Thursday, April 29, 2010

Weapons Police Use Against Suspects

There is 15-year-old teenager shot to death by a cop. The dead boy’s friend fled on foot. There was some feud on this issue but fear not, i will make clear to everyone regarding the use of firearms against an underage suspect.

The Royal Malaysian Police has a complete array of weapons ranging from semi-automatic pistols (eg. Glock 19, H&K USP and Beretta 92 etc.), Shotguns (eg. Benelli M3 super 90 etc.), assault rifles (M16), submachine guns (H&K MP5), sniper rifles, machine guns, grenade launchers and other non-lethal weapons. Different weapons will be used against different class of suspects.

Now, the first class of suspects will be the underaged teenagers. Teenagers are mostly rebellious, hyper-active, have the need to try new things, aggressive, knows the internet, dumb and weak. These youngsters most probably knew how to home-make a bomb and make other melee weapons. They would love to run around as well. Therefore, a semi-automatic pistol is adequate to handle these type of suspects. They are too weak to fight the cops and too dumb to know how to escape. Therefore, fire a few shots of a pistol is good enough to handle such suspects. On the case of the killed 15-year-old, the cop probably used a pistol and shot him 4 times. That’s reasonable because he only used a modest pistol.

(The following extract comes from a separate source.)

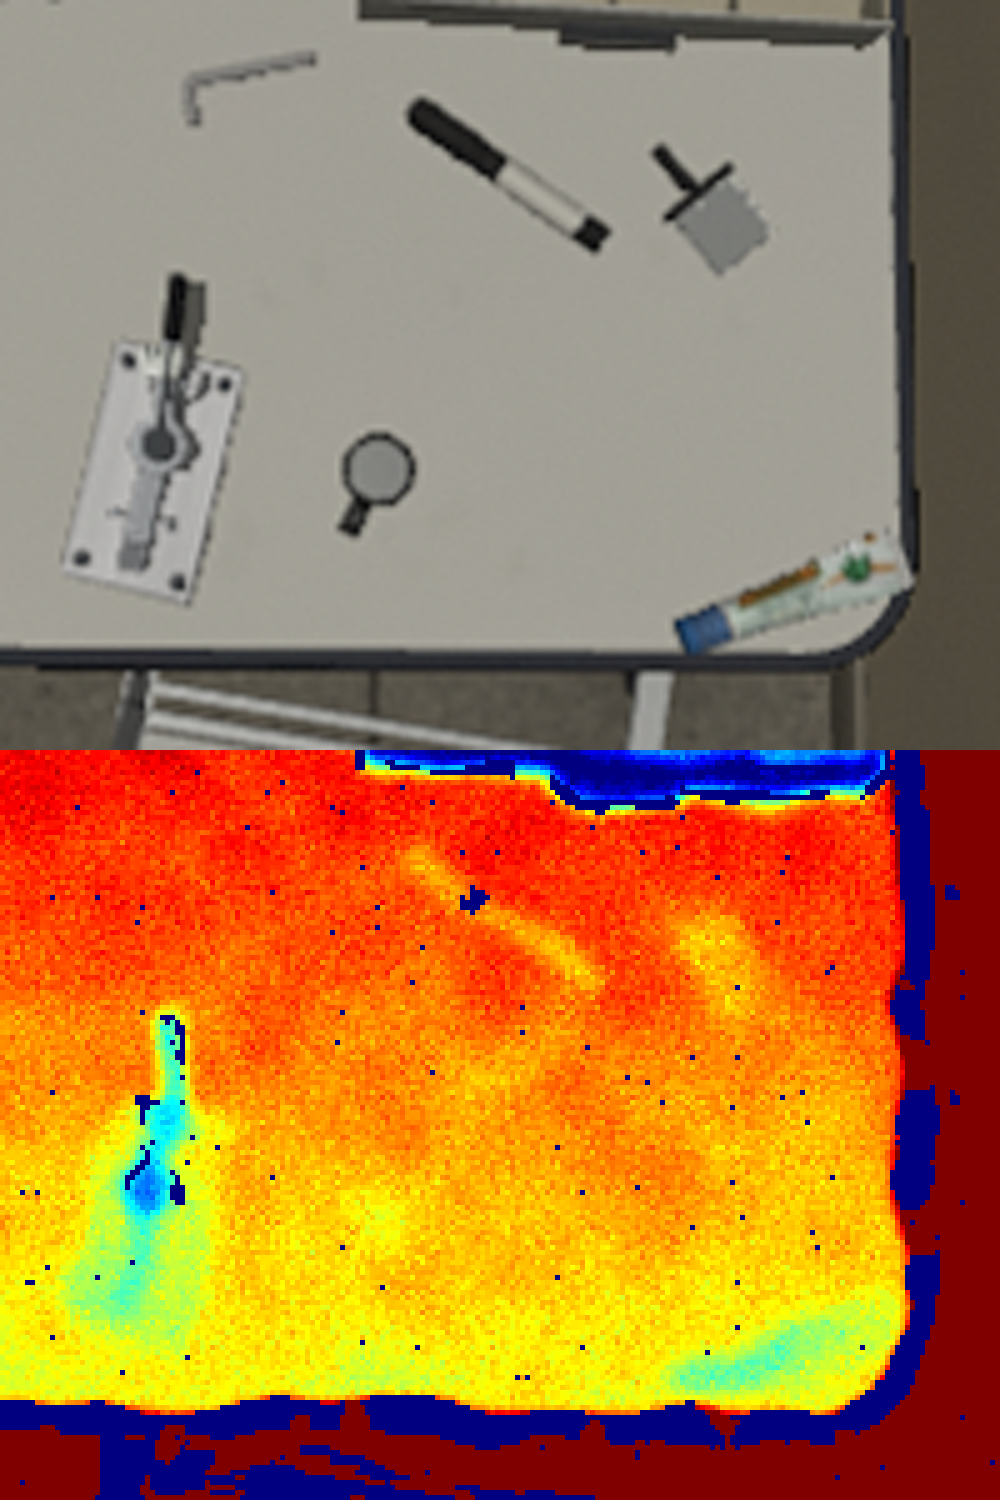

The second class of suspects will be the young adults aged 21 to 30 years old. These young adults are physically stronger, matured and has higher IQ (which means they are smarter). Besides having adequate life experience, they also have the capability to think and devise situations to their favour. Given that they knew the internet, they also know how to acquire more skills and techniques. Thus, the police will need a better weapon, the H&K MP5 submachine gun. It’ll fire 13 bullets per second. So in case the young adults try to do anything nasty, the MP5 will stop them in 13 bullets in a second, reasonable to halt any complicating attempts to hit a cop.

The third class of suspects will be the full grown adults aged 31 to 55 years old. These are the most dangerous suspects. Few examples are Osama bin Laden, Adolf Hitler, George W. Bush and Joaquin Guzman. These people have gone through many things and have plenty of knowledge, experience and brains. These features are complimented with high physical capabilities. Thus, they can do virtually anything. To handle this class of suspects, an assault rifle is the best and most powerful weapon of choice: the M16. These rifles are once used in the army as well as counter terrorism forces around the world. Therefore, it is the most ideal weapon to handle those bastards. Sometimes, sniper rifles, grenade launchers and other special weapons are required incase situation gets worse.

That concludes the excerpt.